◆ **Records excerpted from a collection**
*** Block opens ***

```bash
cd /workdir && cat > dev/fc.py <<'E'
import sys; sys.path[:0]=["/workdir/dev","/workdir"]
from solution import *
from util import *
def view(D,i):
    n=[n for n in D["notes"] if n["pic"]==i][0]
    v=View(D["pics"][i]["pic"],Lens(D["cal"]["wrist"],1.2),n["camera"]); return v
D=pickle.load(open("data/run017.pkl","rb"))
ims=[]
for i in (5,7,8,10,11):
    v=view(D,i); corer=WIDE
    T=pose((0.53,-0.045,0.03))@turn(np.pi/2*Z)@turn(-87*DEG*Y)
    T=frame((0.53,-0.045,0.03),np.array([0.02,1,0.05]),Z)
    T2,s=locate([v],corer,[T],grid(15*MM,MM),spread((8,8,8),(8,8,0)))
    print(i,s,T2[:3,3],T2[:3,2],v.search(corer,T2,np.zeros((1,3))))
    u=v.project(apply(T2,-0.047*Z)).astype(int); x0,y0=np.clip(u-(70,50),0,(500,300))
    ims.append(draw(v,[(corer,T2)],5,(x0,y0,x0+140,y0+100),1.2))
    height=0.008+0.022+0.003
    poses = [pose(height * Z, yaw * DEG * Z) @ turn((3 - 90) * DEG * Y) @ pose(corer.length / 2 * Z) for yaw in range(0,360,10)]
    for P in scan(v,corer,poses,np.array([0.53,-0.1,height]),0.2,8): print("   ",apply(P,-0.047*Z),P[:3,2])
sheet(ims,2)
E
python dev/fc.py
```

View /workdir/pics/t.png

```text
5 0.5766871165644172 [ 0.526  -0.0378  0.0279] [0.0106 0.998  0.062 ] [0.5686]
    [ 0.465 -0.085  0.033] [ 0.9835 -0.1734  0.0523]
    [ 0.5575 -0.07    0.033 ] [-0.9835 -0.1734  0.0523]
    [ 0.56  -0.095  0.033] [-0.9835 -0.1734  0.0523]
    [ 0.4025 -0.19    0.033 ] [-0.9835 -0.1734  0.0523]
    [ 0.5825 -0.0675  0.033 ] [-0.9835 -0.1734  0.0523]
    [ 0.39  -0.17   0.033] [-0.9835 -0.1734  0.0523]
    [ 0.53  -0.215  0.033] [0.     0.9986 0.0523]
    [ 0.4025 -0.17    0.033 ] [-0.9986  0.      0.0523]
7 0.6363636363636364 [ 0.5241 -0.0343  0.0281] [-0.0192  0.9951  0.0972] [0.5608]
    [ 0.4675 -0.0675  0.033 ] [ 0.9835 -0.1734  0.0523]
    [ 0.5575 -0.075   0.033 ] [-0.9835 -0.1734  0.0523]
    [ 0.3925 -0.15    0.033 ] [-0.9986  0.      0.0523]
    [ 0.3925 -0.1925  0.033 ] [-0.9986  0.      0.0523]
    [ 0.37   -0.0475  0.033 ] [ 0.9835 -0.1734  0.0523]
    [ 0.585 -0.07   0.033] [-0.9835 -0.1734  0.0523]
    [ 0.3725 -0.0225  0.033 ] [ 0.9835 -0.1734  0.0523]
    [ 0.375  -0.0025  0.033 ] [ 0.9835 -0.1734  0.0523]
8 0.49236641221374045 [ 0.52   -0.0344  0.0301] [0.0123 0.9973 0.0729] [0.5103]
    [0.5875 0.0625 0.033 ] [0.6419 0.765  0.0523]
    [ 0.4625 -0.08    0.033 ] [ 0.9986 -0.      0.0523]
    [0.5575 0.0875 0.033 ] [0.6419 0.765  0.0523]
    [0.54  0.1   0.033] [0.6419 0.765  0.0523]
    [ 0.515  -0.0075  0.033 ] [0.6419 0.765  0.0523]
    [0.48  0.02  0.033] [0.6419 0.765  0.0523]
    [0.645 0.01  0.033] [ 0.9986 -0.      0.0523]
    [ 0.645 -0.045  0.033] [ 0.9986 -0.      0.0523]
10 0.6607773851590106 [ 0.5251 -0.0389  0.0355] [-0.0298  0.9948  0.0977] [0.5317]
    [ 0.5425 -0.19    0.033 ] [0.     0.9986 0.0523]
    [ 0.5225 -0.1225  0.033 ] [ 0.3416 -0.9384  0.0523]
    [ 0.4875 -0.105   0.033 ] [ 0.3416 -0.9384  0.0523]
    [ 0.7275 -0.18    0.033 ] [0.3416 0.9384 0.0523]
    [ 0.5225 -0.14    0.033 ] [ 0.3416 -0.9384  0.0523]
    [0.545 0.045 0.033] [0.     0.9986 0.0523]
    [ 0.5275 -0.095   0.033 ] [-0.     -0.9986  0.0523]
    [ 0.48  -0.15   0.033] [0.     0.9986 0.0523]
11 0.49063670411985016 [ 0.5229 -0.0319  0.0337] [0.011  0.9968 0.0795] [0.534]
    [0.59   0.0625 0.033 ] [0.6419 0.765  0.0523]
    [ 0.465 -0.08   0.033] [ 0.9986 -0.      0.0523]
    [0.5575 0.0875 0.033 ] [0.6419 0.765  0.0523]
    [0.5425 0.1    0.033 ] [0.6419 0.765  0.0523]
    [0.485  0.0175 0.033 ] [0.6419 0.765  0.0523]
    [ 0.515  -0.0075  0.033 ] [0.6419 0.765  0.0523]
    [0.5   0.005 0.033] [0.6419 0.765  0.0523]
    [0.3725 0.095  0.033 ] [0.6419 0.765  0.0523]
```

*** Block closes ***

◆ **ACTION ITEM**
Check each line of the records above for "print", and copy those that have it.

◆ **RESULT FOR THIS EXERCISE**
    print(i,s,T2[:3,3],T2[:3,2],v.search(corer,T2,np.zeros((1,3))))
    for P in scan(v,corer,poses,np.array([0.53,-0.1,height]),0.2,8): print("   ",apply(P,-0.047*Z),P[:3,2])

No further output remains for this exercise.